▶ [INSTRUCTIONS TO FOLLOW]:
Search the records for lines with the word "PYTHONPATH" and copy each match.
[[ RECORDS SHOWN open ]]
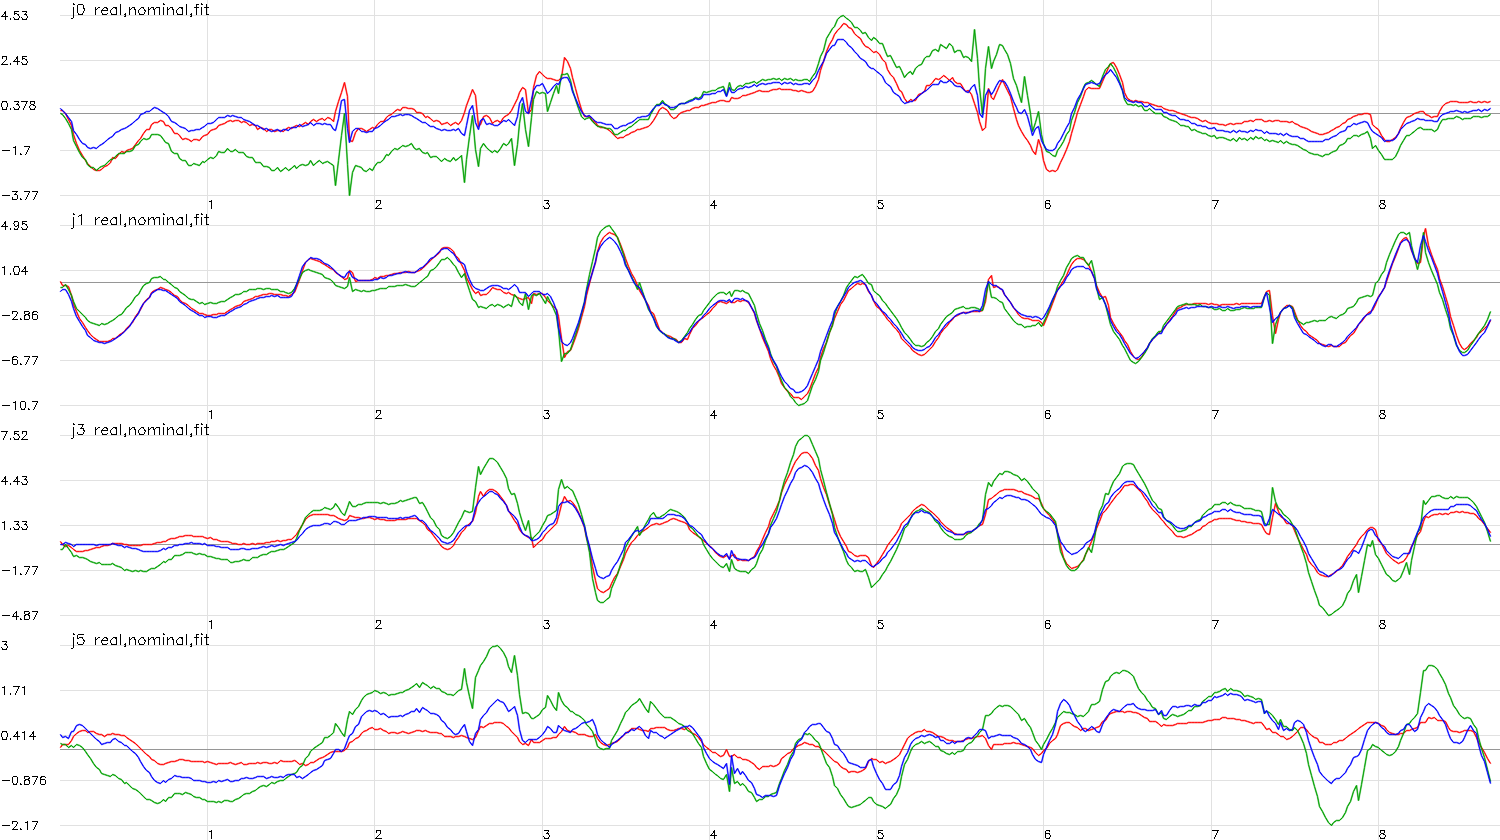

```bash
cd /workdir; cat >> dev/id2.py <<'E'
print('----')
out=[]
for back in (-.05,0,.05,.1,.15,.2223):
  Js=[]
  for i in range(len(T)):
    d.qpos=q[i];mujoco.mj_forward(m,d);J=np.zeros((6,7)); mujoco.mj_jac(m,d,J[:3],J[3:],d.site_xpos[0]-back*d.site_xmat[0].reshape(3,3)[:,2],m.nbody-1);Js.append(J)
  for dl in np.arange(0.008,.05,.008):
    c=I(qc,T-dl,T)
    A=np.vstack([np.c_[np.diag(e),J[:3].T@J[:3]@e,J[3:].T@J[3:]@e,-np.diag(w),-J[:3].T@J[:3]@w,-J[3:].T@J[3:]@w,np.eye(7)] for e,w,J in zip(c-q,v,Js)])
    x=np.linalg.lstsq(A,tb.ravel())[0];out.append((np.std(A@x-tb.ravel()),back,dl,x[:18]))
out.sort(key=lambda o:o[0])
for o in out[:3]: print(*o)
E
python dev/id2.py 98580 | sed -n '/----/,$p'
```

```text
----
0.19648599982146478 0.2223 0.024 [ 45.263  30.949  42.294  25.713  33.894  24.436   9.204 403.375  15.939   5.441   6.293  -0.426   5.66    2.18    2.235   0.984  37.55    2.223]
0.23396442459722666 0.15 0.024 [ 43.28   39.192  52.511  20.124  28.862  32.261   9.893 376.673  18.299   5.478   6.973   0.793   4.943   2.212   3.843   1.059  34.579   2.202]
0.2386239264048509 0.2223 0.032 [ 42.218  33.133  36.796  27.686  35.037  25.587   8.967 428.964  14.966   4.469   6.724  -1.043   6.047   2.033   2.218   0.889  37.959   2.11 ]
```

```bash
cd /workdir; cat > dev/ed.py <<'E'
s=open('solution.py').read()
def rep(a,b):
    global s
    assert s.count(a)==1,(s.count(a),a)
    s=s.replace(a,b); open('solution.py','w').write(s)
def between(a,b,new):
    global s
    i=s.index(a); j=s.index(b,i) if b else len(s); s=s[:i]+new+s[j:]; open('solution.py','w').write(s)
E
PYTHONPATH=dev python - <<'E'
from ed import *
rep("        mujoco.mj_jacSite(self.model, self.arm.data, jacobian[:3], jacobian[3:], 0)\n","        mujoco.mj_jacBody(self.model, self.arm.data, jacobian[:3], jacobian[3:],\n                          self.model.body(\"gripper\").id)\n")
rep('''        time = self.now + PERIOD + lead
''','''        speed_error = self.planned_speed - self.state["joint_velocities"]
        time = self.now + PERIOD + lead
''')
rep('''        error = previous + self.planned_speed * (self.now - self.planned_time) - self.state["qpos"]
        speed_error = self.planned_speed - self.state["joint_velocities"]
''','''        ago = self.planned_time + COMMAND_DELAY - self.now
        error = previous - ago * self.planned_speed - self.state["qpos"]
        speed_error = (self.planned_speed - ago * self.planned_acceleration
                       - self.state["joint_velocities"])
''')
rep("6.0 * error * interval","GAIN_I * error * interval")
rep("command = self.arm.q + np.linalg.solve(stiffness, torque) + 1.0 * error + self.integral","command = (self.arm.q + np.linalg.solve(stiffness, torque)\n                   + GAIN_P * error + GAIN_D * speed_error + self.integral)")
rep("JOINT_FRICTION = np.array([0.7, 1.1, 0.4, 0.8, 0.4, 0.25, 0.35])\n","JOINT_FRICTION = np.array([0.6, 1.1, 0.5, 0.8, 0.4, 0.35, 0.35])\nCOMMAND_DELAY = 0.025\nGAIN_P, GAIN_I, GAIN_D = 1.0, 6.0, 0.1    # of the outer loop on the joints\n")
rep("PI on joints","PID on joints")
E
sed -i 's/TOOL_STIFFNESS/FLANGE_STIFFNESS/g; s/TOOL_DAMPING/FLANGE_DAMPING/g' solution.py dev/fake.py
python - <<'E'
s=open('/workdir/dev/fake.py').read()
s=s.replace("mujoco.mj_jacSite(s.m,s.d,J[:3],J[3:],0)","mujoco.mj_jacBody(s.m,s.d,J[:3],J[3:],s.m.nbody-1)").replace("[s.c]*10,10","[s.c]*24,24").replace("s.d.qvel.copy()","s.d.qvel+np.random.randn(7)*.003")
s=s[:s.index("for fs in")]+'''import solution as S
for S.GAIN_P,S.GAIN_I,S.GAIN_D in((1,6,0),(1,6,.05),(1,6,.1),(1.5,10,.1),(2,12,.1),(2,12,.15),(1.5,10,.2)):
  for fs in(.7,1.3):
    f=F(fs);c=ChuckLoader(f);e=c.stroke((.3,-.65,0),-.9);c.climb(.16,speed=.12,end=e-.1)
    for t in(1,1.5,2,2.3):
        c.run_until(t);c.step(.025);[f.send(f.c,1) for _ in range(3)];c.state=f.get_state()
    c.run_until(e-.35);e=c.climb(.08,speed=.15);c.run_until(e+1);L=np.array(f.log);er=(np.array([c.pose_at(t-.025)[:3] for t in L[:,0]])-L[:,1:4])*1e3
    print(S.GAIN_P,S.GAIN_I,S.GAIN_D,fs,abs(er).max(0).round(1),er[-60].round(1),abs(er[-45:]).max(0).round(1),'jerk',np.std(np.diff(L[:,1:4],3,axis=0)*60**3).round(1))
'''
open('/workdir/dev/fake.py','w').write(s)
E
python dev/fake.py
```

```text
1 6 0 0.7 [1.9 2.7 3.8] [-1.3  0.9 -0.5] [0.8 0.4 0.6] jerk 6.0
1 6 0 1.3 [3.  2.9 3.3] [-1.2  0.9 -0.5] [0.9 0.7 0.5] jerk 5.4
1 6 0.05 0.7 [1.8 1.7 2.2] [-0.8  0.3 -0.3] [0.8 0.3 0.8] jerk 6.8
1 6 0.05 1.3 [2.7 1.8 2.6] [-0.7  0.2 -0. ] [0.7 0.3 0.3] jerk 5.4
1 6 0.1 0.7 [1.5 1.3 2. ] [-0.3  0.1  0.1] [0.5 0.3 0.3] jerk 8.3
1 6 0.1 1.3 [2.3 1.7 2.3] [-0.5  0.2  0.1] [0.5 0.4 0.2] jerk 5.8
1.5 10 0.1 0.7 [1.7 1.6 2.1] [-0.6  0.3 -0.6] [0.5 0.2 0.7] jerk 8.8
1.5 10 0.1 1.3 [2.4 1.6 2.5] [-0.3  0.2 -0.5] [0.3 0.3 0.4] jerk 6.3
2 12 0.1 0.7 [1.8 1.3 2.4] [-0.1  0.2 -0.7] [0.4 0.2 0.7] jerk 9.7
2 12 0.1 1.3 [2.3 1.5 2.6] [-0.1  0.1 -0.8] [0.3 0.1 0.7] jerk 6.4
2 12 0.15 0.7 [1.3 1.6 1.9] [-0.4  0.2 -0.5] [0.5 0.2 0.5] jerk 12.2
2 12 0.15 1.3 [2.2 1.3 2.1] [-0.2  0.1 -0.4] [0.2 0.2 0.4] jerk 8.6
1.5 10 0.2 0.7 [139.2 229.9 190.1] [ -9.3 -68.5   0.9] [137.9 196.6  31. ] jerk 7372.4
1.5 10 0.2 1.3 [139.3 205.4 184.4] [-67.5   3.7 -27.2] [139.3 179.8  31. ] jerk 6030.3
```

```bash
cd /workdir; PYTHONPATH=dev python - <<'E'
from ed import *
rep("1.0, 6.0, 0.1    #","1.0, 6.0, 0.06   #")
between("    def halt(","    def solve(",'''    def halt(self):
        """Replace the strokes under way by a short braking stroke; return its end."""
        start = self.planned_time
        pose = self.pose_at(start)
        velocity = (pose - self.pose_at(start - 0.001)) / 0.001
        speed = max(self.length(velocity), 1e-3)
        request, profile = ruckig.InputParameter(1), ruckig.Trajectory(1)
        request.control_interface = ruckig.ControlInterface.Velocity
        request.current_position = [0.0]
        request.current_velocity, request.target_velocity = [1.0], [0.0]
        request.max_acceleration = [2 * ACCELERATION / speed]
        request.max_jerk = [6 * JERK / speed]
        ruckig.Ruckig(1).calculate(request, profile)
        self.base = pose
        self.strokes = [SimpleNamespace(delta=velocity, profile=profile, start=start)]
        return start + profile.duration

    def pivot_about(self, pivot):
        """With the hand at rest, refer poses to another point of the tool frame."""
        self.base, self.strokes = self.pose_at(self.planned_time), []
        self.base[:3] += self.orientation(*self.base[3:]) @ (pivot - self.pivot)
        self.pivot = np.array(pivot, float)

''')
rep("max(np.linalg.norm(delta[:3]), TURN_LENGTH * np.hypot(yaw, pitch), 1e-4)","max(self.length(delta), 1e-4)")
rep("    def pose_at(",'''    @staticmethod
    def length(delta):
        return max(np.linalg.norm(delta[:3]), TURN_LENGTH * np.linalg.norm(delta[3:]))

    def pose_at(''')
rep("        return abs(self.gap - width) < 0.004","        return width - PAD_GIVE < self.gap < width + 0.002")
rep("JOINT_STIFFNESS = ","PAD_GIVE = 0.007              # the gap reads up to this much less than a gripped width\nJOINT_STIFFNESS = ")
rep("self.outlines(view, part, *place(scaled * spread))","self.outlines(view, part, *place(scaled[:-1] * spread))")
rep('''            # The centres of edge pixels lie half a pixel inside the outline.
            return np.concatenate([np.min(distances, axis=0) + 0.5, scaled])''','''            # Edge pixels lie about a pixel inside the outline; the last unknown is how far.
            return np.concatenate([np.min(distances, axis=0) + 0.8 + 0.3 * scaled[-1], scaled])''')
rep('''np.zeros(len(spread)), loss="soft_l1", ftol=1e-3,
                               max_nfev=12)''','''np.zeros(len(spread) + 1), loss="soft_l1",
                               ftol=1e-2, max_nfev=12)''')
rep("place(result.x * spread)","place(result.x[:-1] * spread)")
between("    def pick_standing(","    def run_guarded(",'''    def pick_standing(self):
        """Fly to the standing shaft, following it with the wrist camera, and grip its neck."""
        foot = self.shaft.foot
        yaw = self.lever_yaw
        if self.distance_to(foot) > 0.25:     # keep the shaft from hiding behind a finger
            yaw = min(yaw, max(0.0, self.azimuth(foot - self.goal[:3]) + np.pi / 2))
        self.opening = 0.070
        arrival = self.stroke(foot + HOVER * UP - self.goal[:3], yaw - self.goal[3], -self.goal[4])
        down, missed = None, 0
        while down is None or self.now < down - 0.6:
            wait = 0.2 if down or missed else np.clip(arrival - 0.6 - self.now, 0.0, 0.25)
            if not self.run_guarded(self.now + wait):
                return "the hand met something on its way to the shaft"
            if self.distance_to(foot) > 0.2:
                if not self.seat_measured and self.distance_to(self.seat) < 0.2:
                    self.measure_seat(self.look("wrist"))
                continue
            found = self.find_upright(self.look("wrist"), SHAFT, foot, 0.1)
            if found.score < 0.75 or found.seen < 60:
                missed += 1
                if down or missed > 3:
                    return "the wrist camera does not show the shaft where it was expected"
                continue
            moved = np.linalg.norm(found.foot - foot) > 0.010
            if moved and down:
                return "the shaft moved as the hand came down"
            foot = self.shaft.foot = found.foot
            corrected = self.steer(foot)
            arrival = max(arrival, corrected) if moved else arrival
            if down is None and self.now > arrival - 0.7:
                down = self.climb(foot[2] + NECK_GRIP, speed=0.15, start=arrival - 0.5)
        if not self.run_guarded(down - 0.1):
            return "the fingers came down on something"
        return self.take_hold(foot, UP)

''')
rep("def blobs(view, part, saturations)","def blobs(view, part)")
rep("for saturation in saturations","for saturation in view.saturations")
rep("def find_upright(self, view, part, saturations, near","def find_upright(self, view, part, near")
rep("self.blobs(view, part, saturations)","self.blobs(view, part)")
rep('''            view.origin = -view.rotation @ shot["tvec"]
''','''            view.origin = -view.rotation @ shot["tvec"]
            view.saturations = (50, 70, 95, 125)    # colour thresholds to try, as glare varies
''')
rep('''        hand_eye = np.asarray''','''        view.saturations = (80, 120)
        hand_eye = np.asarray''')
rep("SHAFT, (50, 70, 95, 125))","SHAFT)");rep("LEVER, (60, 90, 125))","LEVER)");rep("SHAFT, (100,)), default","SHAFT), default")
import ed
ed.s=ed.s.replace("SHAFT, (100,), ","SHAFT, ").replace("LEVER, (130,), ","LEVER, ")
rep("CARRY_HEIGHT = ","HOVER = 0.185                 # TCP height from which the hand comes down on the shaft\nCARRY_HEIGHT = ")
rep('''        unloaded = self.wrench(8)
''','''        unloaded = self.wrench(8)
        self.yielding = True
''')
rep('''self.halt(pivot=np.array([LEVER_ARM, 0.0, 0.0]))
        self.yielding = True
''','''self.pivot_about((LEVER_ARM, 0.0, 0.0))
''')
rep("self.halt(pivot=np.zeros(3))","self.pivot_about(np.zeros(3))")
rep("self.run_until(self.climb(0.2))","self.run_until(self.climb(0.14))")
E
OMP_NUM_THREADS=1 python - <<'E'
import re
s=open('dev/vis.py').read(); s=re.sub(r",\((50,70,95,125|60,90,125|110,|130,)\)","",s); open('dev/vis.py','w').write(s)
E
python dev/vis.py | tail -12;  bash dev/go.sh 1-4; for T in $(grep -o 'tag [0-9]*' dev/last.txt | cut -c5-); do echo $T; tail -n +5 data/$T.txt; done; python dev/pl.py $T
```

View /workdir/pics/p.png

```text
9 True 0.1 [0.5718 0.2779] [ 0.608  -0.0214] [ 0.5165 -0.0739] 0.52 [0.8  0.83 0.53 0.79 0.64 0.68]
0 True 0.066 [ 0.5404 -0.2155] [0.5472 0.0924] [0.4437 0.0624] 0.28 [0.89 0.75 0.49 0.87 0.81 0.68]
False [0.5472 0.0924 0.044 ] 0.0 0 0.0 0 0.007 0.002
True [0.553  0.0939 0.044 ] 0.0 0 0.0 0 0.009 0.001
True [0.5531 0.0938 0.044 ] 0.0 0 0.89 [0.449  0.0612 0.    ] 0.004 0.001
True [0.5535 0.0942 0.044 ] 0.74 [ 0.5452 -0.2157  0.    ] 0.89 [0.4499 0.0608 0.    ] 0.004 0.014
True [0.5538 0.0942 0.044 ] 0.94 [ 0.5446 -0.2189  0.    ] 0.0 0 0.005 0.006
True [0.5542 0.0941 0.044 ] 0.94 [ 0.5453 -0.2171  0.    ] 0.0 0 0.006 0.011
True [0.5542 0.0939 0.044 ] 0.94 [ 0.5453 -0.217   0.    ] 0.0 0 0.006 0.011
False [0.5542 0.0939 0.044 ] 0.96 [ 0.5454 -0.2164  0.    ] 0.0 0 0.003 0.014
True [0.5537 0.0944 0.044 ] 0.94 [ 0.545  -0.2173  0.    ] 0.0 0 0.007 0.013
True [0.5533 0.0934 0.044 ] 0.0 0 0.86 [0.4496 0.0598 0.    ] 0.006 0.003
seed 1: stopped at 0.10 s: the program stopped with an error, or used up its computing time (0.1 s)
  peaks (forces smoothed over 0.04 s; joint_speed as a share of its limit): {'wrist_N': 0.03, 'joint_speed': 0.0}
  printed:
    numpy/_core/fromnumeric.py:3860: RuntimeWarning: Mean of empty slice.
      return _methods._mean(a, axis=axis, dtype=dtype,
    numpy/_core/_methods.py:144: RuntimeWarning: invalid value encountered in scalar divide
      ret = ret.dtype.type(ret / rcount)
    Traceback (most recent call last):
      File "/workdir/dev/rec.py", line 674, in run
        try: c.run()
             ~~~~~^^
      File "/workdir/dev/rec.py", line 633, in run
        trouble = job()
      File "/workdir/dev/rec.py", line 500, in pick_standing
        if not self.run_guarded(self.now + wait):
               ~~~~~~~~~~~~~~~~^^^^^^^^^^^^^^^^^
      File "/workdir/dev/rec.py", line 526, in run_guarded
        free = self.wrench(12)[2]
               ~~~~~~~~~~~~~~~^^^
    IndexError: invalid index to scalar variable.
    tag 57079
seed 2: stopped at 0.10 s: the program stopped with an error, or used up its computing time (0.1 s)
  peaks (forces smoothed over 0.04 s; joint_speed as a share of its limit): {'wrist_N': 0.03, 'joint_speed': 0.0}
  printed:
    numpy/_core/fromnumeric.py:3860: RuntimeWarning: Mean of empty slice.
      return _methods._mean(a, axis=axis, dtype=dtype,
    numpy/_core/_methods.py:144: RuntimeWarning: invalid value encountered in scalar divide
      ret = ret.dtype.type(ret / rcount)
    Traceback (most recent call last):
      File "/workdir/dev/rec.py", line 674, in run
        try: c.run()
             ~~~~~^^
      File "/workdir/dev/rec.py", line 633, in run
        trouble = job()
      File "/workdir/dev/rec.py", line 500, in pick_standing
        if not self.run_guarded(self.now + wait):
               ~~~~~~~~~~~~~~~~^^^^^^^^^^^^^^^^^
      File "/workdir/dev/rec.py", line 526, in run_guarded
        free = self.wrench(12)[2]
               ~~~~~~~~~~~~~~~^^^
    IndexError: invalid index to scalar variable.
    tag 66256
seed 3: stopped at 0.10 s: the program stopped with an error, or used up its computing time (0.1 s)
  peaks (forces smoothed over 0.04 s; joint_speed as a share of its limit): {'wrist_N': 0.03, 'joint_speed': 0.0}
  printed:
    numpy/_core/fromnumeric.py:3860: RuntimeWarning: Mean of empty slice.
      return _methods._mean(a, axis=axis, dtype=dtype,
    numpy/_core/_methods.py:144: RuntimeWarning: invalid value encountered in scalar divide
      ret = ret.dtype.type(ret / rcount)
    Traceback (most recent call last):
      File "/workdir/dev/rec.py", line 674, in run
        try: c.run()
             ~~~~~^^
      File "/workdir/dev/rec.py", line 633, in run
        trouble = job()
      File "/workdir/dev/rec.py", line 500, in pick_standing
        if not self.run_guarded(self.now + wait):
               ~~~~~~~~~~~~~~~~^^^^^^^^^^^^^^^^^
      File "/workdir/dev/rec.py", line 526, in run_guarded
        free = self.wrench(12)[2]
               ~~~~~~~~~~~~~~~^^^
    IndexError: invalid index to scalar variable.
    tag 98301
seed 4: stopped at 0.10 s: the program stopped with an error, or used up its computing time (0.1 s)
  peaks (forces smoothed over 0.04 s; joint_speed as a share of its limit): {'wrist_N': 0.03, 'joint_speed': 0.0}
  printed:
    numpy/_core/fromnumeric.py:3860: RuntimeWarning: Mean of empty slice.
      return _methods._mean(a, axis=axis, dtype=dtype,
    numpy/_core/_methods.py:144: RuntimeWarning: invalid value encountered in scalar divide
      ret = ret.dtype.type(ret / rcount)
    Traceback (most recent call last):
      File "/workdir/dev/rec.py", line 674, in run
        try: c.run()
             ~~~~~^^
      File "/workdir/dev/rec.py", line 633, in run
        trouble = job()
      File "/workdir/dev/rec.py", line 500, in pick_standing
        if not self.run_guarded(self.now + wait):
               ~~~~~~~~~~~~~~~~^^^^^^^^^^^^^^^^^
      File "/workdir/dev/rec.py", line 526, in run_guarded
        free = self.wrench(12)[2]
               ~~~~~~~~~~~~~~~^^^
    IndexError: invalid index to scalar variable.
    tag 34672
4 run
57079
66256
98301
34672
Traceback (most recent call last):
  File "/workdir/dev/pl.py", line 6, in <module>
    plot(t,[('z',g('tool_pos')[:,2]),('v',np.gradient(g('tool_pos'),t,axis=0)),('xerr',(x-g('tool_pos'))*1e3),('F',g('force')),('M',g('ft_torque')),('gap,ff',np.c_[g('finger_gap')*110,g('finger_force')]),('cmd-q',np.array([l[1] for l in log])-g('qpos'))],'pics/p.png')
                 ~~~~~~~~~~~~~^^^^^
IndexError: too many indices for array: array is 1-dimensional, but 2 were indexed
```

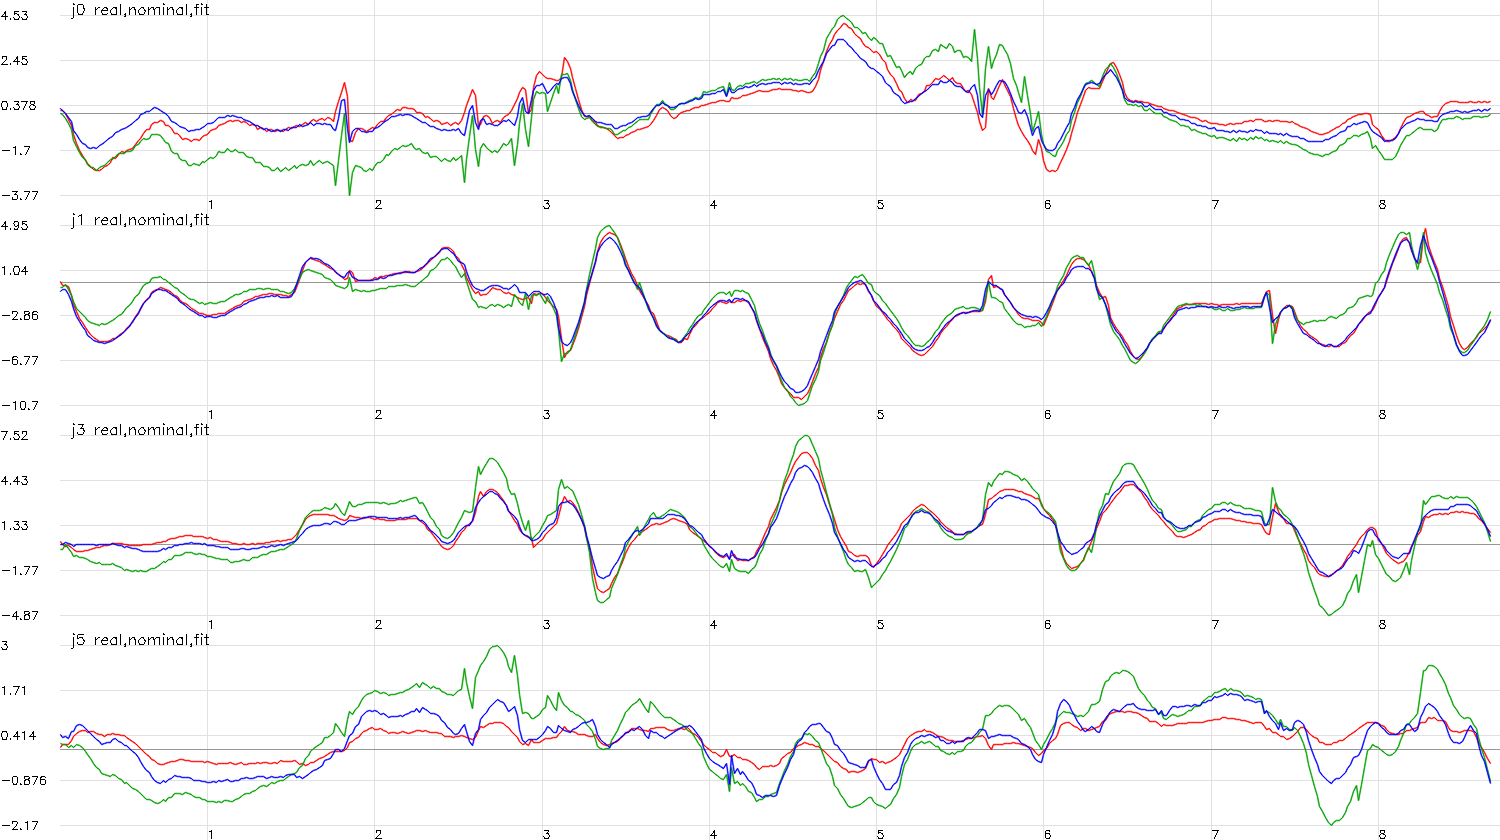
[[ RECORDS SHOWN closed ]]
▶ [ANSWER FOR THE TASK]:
PYTHONPATH=dev python - <<'E'
cd /workdir; PYTHONPATH=dev python - <<'E'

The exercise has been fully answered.